Kirkus Reviews QR Code
IMAGES OF THE NEGRO IN AMERICAN LITERATURE by

IMAGES OF THE NEGRO IN AMERICAN LITERATURE

By

Publisher: University of Chicago

The fundamental misfortune of this anthology is expressed in the otherwise innocent title of its bibliography, ""A Checklist of Criticism and Scholarship."" The scholars who labor so assiduously to make bricks from the straws of our literary history never cross over to the Promised Land where the ""critics"" reside, where movement is not mistaken for action, and, just as in real life, the work of a lifetime or even centuries can be summed up in a single, burning glance.

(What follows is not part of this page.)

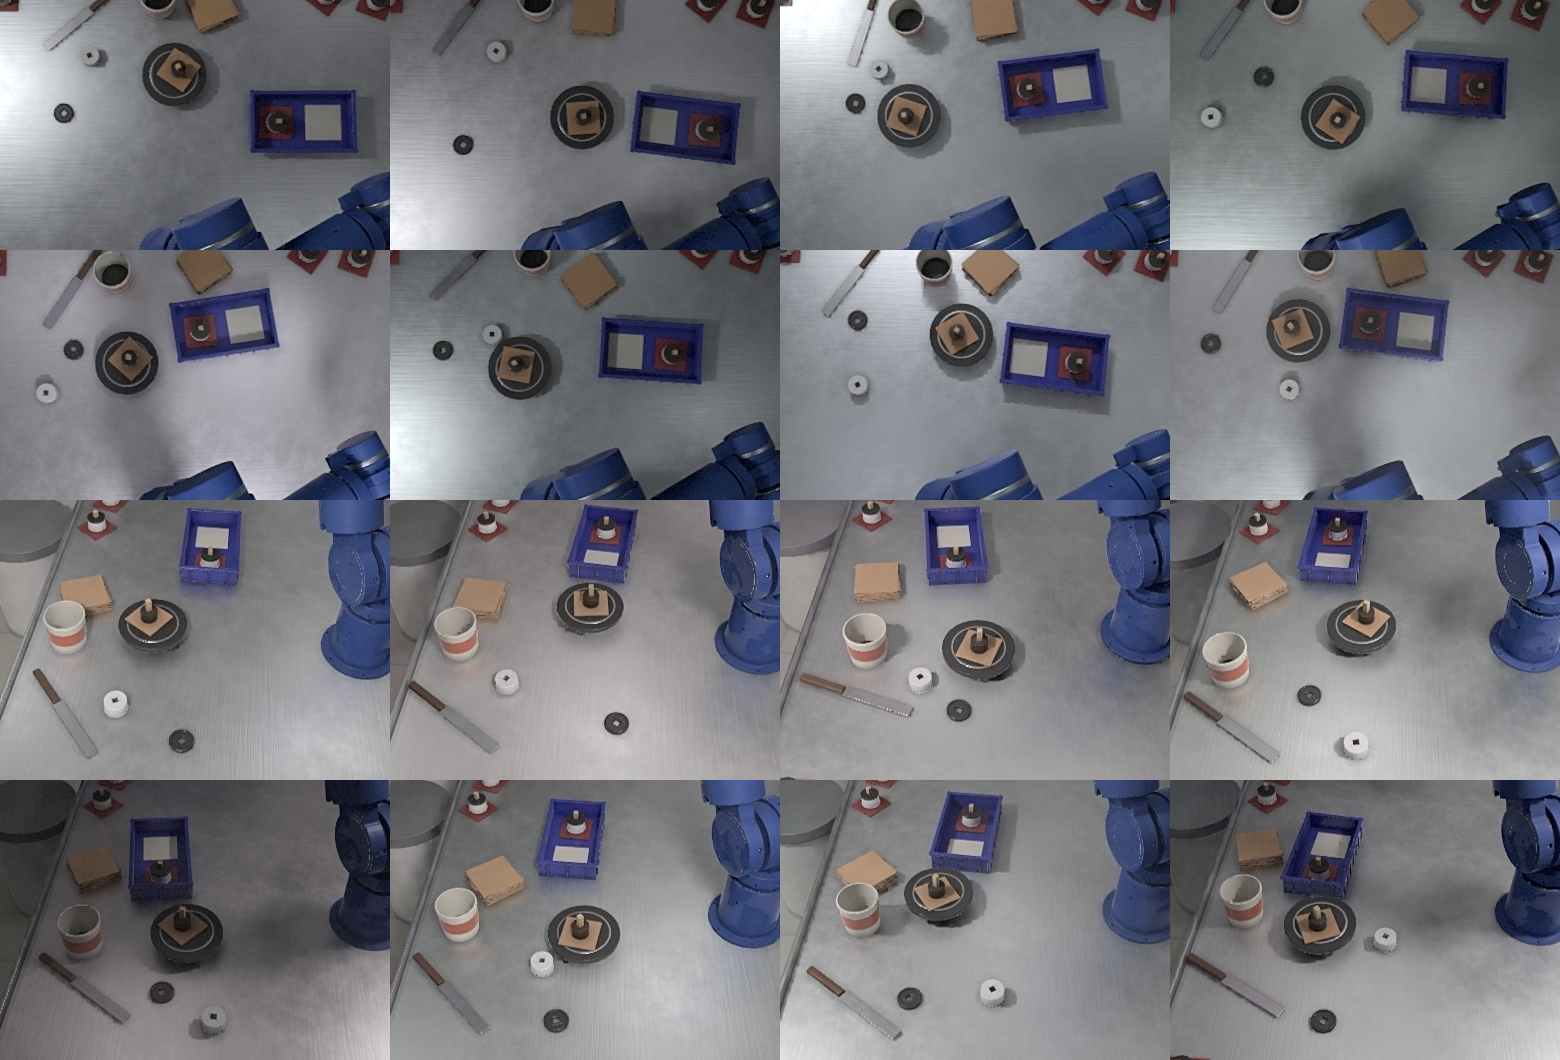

Milton Cantor on ""The Image of the Negro in Colonial Literature,"" Tremaine McDowell on ""The Negro in the Southern Novel Prior to 1850,"" Therodore L. Gross on ""The Negro in the Literature of the Reconstruction,"" Sidney Kaplan on Melville's treatment of Negro characters, and others do only journeymen's labor. It is in the heart-piercing perceptions of the essay by novelist Ralph Ellison (""Twentieth Century Fiction and the Black Mask of Humanity"") and the singing rhetoric and kidney-thumping conclusions of writer James Baldwin's ""Many Thousands Gone"" where the reader learns some truths about his literature and his society. Essays by Irving Howe on Faulkner and Marcus Klein on Ellison are two other worthy pieces. But all of the best in the collection have appeared before in hard cover, in their authors' own gathered writings. The rest is the product of men still in bondage to mere facts.